アナベルとの会話
「アナベルさんとこうしてお茶をするのは初めてよね」
「……そうね」
アナベルは居心地悪そうに身を動かした。それを見てイリスは不安になる。
「ひょっとしてお口に合わないかしら」
イリスの気に入った茶を淹れさせたのだが、アナベルの口には合わなかっただろうか。
「いいえ、わたくしもこのお茶、好きだわ」
「ほんと? よかった」
安心してイリスが微笑めば、アナベルは何とも言えない微妙な顔をした。
「アナベルさん?」
どうかしたの? とたずねれば、彼女は手にしていたカップをソーサーの上に置き、こぼれた髪を耳にかけた。
「いいえ。ただ、学生時代のことを考えれば、今こうして貴方とお茶しているのが本当に信じられなくて」
アナベルは空色の瞳でじっとイリスを見つめた。
「貴女、わたくしのこと嫌っていたでしょう?」
「えっと……」
「隠さないでいいのよ。
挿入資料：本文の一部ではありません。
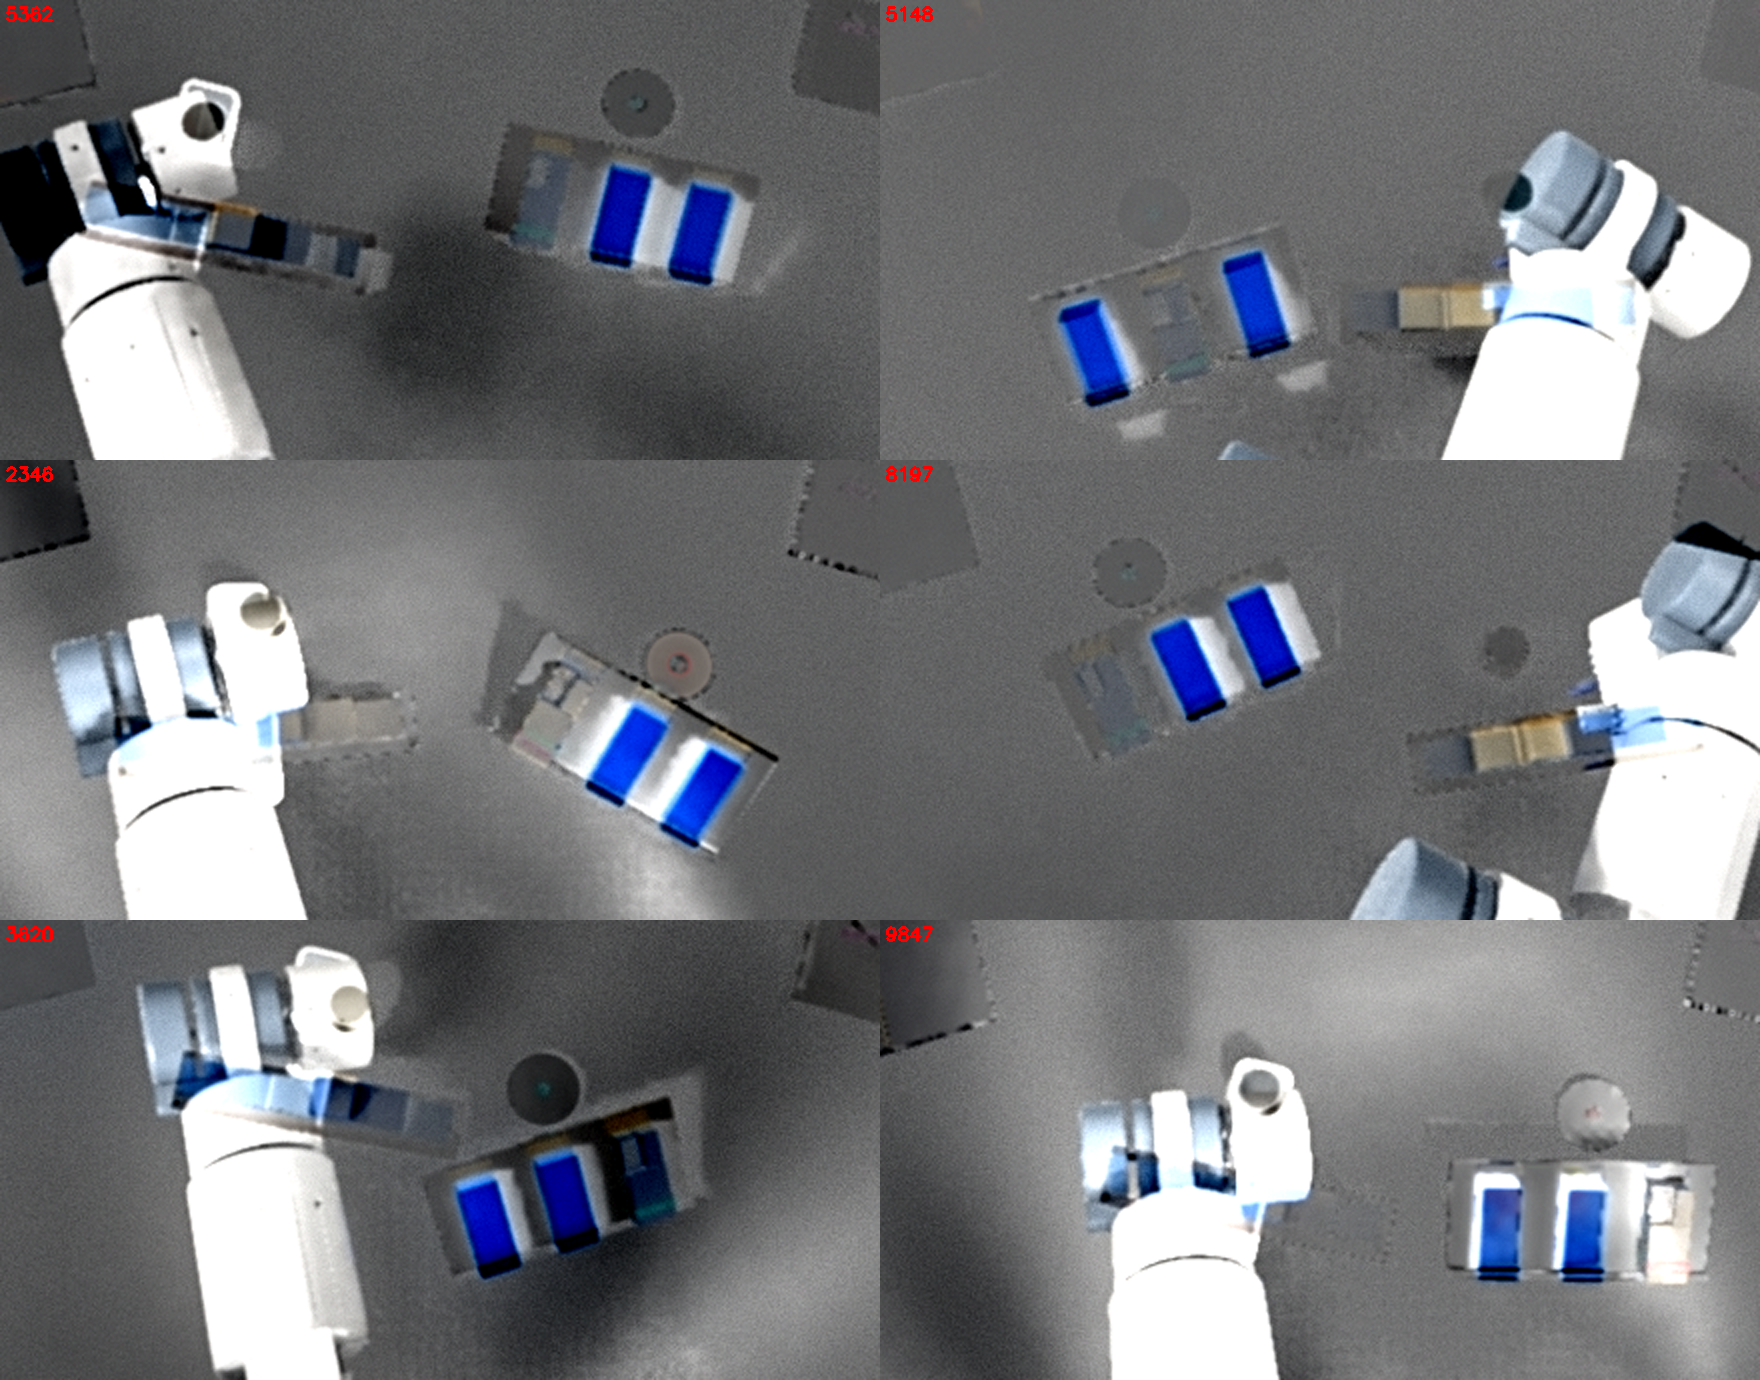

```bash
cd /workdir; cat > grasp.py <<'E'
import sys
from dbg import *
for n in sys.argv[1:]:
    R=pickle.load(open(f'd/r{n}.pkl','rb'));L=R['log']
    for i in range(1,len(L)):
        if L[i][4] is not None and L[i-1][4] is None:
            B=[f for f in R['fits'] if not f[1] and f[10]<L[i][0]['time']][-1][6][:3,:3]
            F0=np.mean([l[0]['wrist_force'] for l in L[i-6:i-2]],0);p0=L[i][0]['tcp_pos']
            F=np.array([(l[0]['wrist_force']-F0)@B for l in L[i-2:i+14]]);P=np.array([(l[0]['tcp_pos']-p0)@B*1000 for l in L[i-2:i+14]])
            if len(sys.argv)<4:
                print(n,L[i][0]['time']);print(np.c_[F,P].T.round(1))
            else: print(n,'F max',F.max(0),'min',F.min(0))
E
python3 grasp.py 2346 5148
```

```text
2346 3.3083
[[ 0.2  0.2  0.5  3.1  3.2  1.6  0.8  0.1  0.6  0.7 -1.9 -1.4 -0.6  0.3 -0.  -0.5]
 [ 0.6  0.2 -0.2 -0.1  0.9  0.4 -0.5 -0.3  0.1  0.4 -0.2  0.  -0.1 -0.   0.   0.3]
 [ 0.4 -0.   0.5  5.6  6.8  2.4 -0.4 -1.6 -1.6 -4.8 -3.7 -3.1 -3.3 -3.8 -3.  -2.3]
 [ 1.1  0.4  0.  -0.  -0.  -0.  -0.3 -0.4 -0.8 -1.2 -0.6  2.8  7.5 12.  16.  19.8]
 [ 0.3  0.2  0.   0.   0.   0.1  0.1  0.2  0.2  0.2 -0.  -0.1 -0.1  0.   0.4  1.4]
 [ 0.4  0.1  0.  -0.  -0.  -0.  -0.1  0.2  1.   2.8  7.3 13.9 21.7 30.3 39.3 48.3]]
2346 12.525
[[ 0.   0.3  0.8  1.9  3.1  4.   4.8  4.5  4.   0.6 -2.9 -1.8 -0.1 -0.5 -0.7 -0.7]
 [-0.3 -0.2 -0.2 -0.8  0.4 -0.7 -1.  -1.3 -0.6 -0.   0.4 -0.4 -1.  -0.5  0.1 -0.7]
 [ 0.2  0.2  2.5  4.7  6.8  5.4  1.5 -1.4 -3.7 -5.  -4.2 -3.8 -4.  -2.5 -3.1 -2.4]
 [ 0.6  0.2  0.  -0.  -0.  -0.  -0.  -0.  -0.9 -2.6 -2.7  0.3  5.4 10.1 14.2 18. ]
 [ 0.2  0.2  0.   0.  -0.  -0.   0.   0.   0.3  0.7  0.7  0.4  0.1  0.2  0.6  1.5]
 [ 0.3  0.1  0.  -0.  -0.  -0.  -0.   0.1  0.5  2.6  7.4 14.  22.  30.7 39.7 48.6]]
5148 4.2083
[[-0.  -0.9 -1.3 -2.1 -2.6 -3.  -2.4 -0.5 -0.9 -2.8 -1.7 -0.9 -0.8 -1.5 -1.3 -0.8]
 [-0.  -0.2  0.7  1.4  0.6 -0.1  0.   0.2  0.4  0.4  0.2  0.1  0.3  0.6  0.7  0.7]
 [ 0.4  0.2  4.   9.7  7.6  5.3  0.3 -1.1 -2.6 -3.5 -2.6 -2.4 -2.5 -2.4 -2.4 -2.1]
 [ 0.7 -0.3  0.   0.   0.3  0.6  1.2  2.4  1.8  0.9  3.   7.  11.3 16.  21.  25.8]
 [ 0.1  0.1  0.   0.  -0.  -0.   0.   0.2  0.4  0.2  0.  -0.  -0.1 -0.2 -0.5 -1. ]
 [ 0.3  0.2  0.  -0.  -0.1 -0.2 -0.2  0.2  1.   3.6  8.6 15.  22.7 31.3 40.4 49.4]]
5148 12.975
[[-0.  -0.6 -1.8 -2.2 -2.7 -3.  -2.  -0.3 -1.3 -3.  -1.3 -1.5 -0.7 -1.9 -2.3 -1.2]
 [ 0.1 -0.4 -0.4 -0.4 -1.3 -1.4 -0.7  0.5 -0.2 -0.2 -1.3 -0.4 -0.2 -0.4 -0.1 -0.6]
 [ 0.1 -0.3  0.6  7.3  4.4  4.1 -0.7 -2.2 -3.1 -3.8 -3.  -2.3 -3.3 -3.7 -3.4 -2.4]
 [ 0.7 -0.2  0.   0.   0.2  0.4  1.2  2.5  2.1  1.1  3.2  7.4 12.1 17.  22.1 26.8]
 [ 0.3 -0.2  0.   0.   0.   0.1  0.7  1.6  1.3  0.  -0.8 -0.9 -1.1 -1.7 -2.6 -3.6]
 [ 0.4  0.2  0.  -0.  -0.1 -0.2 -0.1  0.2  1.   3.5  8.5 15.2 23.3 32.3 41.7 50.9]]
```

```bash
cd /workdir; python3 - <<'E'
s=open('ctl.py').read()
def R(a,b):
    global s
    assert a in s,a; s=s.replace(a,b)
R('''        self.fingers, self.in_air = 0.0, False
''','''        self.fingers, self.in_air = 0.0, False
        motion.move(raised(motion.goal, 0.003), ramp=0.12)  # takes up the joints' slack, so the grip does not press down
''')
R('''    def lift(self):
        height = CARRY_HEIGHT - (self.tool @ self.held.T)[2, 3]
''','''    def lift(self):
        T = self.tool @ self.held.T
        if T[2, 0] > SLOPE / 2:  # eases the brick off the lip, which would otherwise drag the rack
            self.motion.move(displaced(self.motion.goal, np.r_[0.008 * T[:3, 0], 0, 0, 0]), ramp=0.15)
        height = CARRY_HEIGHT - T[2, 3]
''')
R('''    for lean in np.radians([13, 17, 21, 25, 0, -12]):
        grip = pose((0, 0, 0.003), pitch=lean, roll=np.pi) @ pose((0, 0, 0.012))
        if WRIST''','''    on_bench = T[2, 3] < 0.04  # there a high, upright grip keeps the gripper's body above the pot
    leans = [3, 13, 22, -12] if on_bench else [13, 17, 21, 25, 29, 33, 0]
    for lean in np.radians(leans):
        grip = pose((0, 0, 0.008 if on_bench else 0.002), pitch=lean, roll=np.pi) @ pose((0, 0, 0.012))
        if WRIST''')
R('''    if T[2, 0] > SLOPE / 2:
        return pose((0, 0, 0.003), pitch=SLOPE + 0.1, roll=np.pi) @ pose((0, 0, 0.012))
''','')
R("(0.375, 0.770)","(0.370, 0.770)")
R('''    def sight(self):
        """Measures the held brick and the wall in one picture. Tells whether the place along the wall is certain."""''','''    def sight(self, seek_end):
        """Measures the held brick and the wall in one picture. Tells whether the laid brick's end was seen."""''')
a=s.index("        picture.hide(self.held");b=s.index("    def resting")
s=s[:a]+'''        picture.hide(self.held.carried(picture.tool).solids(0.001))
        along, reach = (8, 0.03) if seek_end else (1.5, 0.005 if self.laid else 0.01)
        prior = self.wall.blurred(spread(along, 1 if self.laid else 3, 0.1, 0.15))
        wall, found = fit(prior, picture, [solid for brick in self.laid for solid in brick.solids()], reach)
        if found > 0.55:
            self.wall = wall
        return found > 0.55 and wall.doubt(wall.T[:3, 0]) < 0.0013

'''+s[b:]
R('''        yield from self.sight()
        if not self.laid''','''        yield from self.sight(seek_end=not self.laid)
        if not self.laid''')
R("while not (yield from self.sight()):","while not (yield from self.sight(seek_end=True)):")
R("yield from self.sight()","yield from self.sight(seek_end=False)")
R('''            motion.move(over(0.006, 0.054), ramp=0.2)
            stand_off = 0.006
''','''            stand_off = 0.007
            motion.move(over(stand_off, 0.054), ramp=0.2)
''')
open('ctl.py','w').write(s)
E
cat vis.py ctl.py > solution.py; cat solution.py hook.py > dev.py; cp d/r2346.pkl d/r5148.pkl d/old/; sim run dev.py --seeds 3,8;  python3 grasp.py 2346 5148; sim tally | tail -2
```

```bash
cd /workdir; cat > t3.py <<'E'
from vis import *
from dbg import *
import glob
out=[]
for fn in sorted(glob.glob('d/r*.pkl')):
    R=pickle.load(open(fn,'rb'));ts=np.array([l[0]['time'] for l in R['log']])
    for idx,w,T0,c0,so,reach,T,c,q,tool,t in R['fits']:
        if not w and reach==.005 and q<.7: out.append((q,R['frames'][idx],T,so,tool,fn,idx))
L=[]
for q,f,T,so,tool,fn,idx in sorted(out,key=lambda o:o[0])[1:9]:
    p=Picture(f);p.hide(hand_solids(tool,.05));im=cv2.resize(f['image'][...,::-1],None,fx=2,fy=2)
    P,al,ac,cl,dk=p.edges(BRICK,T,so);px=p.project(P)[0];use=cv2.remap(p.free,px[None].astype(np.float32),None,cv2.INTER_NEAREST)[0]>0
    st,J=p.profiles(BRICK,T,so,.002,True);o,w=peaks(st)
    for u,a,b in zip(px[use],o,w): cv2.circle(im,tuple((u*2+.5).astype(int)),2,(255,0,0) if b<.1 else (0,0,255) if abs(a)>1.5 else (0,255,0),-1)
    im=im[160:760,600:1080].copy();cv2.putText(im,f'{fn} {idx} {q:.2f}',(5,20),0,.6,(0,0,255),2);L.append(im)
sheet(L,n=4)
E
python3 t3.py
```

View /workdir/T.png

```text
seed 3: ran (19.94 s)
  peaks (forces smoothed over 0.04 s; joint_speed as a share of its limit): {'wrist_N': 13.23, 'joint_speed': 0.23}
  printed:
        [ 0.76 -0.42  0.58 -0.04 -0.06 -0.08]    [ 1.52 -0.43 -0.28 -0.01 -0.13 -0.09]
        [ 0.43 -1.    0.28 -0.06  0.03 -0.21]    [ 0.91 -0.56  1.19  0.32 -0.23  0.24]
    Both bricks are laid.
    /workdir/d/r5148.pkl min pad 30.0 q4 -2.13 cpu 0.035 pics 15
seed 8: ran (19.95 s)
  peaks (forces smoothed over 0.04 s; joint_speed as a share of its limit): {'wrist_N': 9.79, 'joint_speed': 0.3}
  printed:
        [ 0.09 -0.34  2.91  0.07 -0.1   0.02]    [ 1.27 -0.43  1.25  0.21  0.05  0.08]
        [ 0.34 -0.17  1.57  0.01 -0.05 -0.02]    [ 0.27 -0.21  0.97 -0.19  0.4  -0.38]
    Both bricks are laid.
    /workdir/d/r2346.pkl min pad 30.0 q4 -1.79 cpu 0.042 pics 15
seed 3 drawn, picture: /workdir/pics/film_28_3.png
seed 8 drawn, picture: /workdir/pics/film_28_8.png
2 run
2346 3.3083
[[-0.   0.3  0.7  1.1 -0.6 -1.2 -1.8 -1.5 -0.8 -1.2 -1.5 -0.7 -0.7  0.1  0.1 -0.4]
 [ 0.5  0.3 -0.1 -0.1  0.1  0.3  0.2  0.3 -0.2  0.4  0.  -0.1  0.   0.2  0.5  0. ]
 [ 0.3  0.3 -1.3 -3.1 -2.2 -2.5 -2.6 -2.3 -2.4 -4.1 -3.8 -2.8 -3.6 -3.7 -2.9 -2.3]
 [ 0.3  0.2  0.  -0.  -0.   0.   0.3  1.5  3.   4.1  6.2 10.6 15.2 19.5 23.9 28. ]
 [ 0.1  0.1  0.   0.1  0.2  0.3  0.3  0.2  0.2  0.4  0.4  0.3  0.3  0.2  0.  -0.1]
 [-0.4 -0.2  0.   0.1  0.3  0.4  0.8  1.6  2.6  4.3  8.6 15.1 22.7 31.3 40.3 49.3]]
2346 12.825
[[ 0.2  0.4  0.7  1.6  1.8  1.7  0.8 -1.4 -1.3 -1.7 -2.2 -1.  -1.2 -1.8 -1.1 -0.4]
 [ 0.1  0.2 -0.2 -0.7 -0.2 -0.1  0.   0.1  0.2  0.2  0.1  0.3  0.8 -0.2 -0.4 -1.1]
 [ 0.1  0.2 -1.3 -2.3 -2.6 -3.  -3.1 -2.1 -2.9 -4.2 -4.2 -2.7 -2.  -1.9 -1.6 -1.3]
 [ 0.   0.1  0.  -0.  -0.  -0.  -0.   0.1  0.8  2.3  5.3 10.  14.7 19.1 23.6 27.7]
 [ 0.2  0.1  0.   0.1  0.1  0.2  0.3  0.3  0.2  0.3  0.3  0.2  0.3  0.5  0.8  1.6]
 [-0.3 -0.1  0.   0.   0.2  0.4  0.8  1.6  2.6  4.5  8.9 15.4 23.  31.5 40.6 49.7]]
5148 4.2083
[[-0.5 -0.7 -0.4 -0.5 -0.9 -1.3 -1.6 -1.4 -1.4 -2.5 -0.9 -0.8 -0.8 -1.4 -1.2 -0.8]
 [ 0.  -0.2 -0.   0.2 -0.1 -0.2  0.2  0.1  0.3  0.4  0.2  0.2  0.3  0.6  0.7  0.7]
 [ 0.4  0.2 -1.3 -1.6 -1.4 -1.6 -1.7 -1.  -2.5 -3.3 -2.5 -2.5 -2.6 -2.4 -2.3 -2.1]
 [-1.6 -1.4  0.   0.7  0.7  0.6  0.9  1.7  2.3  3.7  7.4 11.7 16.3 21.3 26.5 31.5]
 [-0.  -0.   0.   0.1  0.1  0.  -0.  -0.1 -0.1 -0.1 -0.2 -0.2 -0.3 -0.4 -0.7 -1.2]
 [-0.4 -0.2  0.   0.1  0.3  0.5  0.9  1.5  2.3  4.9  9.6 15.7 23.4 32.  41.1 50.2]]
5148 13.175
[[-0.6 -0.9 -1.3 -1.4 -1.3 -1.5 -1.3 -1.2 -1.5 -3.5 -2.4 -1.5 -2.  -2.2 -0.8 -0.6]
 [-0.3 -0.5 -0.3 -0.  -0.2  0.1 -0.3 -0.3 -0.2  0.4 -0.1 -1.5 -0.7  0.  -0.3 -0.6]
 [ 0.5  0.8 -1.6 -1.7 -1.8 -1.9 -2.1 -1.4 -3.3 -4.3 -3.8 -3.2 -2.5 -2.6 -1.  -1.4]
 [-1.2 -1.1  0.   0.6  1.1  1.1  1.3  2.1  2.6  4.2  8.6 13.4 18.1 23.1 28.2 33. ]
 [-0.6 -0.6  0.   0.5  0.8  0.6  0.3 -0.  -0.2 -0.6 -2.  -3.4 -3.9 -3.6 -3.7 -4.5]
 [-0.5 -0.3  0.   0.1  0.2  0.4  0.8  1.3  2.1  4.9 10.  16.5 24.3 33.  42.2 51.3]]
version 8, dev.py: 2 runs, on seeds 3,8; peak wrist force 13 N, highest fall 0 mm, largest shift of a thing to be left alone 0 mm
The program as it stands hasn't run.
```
朝の奉仕活動が一緒になった時とか、いつも怯えた態度でわたくしに接していたもの」
「うっ……」
気づかれていた。
「……ええ、ごめんなさい。正直、アナベルさんのことは怖いと思っていたわ」
「そうでしょうね」
「でも……苦手だったけれど、決して嫌いではなかった……と思う」
「あら。上手い言い訳ね」
ふん、とそっぽを向く彼女に、イリスは本当だよと必死で言った。
「すごいなって、思っていたよ。勉強や掃除も、誰に言われなくてもきちんとやっていたし、規律だって少しも破らないよう努力していたもの」
「当たり前でしょ」
「うん。そうなんだけど、その当たり前が難しいんだと思う」
つい仲の良い子たちと話し込んでしまって、先生に叱られることの多かったイリスは、いつも真面目な生活を心がけているアナベルに感心していた。
思うに彼女が陰でいろいろ言われていたのも、そうした態度を揶揄する心があったからかもしれない。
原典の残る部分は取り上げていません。